Saturday, August 12, 2006

I second that emotion

Mark Evanier recommends this Eric Boehlert article on what's wrong with the punditry of today, as seen through the prism of their presumptious and logic-impared coverage of Lamont's ascension.

So do I. Now I'm even more anxiously awaiting my copy of Boehlert's Lapdogs: How the Press Rolled Over for Bush book at my local library. Here are a couple of excerpts from the article.
Equally far-fetched is the assumption that a candidate in Connecticut will impact races in the other 49 states. Since when do voters in Oregon, for instance, vote in retaliation for whom citizens in Arizona elect in their primary? Perhaps that was true when the renegade candidate was KKK honcho and Republican David Duke. But Lamont is a multi-millionaire and fourth-generation Harvard graduate. Why would voters in Tennessee be concerned about Lamont, let alone care about him? There's absolutely no proof that the choice Connecticut Democrats made Tuesday is going to influence elections around the country. No proof, that is, other than the fact that the Republican National Committee's Ken Mehlman says it's so.

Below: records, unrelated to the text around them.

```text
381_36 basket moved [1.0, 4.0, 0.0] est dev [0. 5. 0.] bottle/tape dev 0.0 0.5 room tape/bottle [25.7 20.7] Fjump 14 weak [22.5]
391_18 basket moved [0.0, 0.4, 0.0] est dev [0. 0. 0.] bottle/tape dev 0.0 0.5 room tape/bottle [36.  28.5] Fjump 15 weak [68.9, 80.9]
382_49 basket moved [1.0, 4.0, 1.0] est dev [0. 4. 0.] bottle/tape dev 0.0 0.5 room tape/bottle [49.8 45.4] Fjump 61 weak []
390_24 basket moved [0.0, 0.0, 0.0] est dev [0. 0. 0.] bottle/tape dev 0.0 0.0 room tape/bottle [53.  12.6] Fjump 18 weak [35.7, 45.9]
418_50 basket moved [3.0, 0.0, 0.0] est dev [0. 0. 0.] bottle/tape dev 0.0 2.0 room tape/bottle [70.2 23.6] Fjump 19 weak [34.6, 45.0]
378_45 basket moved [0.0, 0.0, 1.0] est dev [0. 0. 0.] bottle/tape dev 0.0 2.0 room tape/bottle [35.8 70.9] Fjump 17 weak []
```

But what I think is essential to understanding the Lieberman media phenomena is that, for the most part, the pundits who assailed Lamont's rise during the campaign were the same ones who signed off on the disastrous war in Iraq and now appear spooked that voters in Connecticut finally decided to hold Lieberman, the de facto Democratic co-sponsor of the invasion, responsible for that foreign policy debacle. They're spooked because for the last three-plus years there's been something of a gentleman's agreement that nobody inside the Beltway, whether at the White House, Congress, the Pentagon, or inside the corporate media world, has been asked to pay any sort of professional price for backing the disaster that is Iraq. But suddenly Democrats in the Nutmeg state have decided enough's enough. That's not a trend Beltway insiders want to see spread nationally, which is why so many pundits were eager to marginalize Lamont and his anti-war backers as "crazies" and "elitist" "bomb throwers."